Almanya açısından ise Türkiye’de son yıllarda insan hakları ve demokratik değerlerde görülen gerileme, Kıbrıs sorununda çözüm yönünde bir ilerleme olmaması gibi nedenler katılım müzakerelerinin fiilen sonlanmasının ana nedenleri. Türkiye’nin Avrupa İnsan Hakları Mahkemesi (AİHM) kararlarına uymaması, iş insanı Osman Kavala ve eski Halkların Demokratik Partisi (HDP) Eş Genel Başkanı Selahattin Demirtaş’ın serbest bırakılmaması gibi konularda Avrupa içinde en çok Almanya tarafından takip edilen konular arasında görülüyor.
Almanya göç konusuna ağırlık veriyor
Almanya açısından önemli olan konuların başında ise Türkiye ile AB arasında 2016’dan bu yana sürdürülen yasa dışı göç konusundaki işbirliğinin devamı geliyor. Mevcut anlaşmanın devam ettirilmesinden yana olan Almanya, Ankara ile yapılacak müzakereler sonucunda anlaşma içeriğinin yenilenmesini de istiyor.
Scholz, hafta başında yaptığı açıklamada, “Türkiye çok fazla sayıda mülteciyi kendi ülkesine kabul etti ve biz de bunun böyle kalabilmesi için onlara destek oluyoruz. Elbette bu sayede Avrupa ülkelerine göç olmaması umuduyla...” dedi. .
7 yıl önce Almanya’nın girişimiyle yapılan anlaşma, Suriye’den gelen düzensiz göçmenlerin Türkiye’de kalmaları karşılığında AB’nin mali destek sağlamasını öngörüyor.
Türkiye'den iltica edenlerin sayısı artıyor
Almanya’da ikili ilişkiler açısından gündeme gelmesi beklenen konular arasında Türk vatandaşlarının yaşadıkları vize sorununun da olması bekleniyor.
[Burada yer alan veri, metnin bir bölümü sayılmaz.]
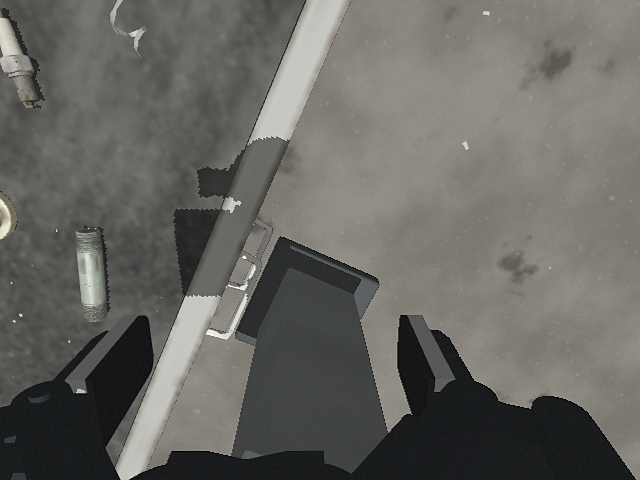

Türkiye, vize başvurularında ret oranlarının artması ve yaşanılan güçlüklerin siyasi olduğu düşüncesiyle başta Almanya olmak üzere önde gelen AB ülkeleriyle temasta.
Almanya’nın Türkiye Büyükelçisi Jürgen Schulz, Gaziantep’te 15 Kasım’da düzenlenen Türkiye-Almanya İş ve Yatırım Forumu sırasında Türk basınının sorularını yanıtlarken, vizelerle ilgili durumun siyasi değil teknik olduğunu, başvuru sayısındaki artışa yanıt veremediklerini söyledi. Büyükelçi, vize başvurularının detaylı bir incelemeden geçmek durumunda olduğunu çünkü Türkiye’den Almanya’ya iltica başvurularında artış olduğunu kaydetti.
Schulz, “Ekim ayından itibaren Türkiye iltica başvurularında ilk sıraya çıktı. Öncesinde Suriye ve Afganistan başvurularının ardından Türkiye gelirdi. Şimdi Türkiye ilk sırada. Bu bizim için yeni bir şey” dedi.
Türkiye ve Almanya, ekonomik işbirliğini daha da geliştirmeyi ve ticaret hacmini 50 milyar Euro'ya çıkarmayı da hedefliyor.